Forse non è mai troppo tardi, ma di sicuro si poteva intervenire molto tempo fa, fermando la "storia", salvando molte vite umane e impedendo tantissime violenze abominevoli. Perché tutto era già risaputo. E tutto è già stato raccontato e scritto, pubblicato. Tutto ciò che è contenuto nell'impressionante elenco di abusi e soprusi contro i migranti elencato nel "Dossier Libia", in questi giorni al vaglio della Procura internazionale dell'Aja, da almeno vent'anni era già sotto gli occhi della storia e nei racconti e nelle lacrime dei sopravvissuti ai giorni della passione e delle violenze subite sulla rotta dei migranti.
Uomini e donne, già schiavi della frusta dei trafficanti ancor prima di impantanarsi nella trappola libica. Sembra di assistere alla replica di tragedie come il genocidio dei tutsi in Ruanda o il massacro dei musulmani a Srebrenica, avvenuti sotto gli occhi di tutto il mondo, prima che si imponesse l'alt. Al solito i ritardi, gli attendismi, gli interessi internazionali, le indecisioni, moltiplicano gli effetti e il numero delle vittime sacrificali.
In un rapporto presentato alle Nazioni Unite nel 2017 dalla Procura internazionale, è scritto che in Libia «secondo fonti credibili, gli stupri, gli omicidi e gli atti di tortura sarebbero all'ordine del giorno». Una relazione che ha scioccato il Procuratore capo della Corte penale internazionale, la signora Fatou Bensouda, perché queste informazioni «assicurano che la Libia è diventato un mercato per la tratta di esseri umani», notizia pubblicata da "Avvenire" giovedì scorso.
Ecco che, finalmente, abbiamo la "pistola fumante"; ci si è accorti che, in Libia, criminali di vario calibro, politici corrotti, milizie armate, trafficanti tagliagole e terroristi islamisti controllano, manovrano e organizzano il mercato degli schiavi neri, da sempre gruppi etnici particolarmente osteggiati, per non usare altra parola, dagli stessi libici.
Abbiamo, "finalmente", le prove, "credibili", degli stupri sia sulle donne sia sui minori di entrambi i sessi, delle torture inflitte fino alla morte, dei centri di detenzione paragonabili a veri campi di internamento, dove gli aguzzini certo non si distinguono per le buone maniere. Quattro mesi fa fece scandalo un video trasmesso dalla tv americana Cnn, che documentava un'asta di esseri umani, come all'epoca della tratta degli schiavi nei campi di cotone degli Stati Uniti.

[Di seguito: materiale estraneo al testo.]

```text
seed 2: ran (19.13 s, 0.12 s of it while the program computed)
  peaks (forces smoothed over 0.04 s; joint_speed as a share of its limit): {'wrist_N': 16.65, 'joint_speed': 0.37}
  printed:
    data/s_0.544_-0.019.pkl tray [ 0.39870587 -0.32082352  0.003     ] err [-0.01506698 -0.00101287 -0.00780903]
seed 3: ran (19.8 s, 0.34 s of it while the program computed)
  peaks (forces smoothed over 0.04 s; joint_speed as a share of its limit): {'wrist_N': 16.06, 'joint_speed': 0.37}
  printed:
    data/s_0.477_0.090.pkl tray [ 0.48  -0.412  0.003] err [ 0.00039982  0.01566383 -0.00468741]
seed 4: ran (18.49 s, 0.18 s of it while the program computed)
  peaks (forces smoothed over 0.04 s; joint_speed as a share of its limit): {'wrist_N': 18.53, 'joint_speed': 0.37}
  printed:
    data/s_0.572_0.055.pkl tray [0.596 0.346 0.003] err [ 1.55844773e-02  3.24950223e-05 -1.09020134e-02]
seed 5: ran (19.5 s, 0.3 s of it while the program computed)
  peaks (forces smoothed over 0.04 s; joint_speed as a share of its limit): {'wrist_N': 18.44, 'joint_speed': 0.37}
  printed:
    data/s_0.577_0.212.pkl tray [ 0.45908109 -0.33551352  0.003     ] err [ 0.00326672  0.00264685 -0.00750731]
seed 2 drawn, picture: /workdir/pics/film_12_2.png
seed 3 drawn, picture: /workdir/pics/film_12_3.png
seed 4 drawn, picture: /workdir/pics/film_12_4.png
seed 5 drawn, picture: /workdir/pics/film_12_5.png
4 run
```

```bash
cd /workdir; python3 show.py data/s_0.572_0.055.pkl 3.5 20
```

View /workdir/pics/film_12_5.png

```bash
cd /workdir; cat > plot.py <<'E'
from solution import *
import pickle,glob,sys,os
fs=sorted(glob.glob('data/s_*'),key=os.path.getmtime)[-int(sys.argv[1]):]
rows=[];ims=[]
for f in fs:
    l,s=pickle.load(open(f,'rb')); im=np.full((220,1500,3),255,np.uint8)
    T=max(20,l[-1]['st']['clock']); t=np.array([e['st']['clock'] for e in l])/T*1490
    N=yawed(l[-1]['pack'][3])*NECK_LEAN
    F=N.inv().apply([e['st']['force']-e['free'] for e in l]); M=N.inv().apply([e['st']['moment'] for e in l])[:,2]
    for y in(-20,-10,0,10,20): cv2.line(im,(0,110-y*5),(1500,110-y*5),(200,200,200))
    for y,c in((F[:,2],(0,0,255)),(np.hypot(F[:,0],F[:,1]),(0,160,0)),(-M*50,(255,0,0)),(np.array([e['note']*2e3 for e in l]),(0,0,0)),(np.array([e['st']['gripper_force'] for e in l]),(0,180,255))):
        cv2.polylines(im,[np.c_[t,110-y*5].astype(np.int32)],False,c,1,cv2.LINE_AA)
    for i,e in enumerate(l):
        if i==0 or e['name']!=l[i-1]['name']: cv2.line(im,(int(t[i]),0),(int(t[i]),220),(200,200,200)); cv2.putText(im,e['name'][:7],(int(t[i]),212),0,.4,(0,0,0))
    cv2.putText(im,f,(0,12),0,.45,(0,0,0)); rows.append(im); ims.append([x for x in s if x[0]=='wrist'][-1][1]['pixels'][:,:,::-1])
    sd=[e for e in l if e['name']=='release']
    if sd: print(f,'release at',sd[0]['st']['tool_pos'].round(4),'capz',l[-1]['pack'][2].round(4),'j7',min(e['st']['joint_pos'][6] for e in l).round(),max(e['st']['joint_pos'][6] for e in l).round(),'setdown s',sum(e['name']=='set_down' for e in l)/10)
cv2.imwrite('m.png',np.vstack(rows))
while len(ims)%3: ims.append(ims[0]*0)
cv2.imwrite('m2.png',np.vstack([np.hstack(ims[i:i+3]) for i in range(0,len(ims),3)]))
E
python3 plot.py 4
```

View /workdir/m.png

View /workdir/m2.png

Ho fatto una telefonata a Lampedusa, perché mi è venuto il dubbio d'essermi risvegliato in un altro mondo e in un'altra epoca, senza storia. Com'è possibile, mi sono detto, che dopo tanti anni a raccogliere storie drammatiche e atroci di persone che hanno solcato il mare Mediterraneo, solo adesso si accendono sullo scandalo i riflettori della giustizia internazionale?
Sono quasi trent'anni che a Lampedusa, il medico Pietro Bartolo è responsabile delle prime visite a tutti i migranti che sbarcano sull'isola: «Se ne stanno accorgendo ora? Ma se sono anni che i migranti subiscono violenze, stupri, torture. Venduti, schiavizzati, disprezzati, giovani, anziani, bambini. E tutte le donne stuprate, a tutte le età. Un orrore senza fine. Mi è toccato anche il caso di un ragazzino torturato e scuoiato della pelle». Quale altro choc dobbiamo affrontare per mettere la parola fine a questa vergogna libica?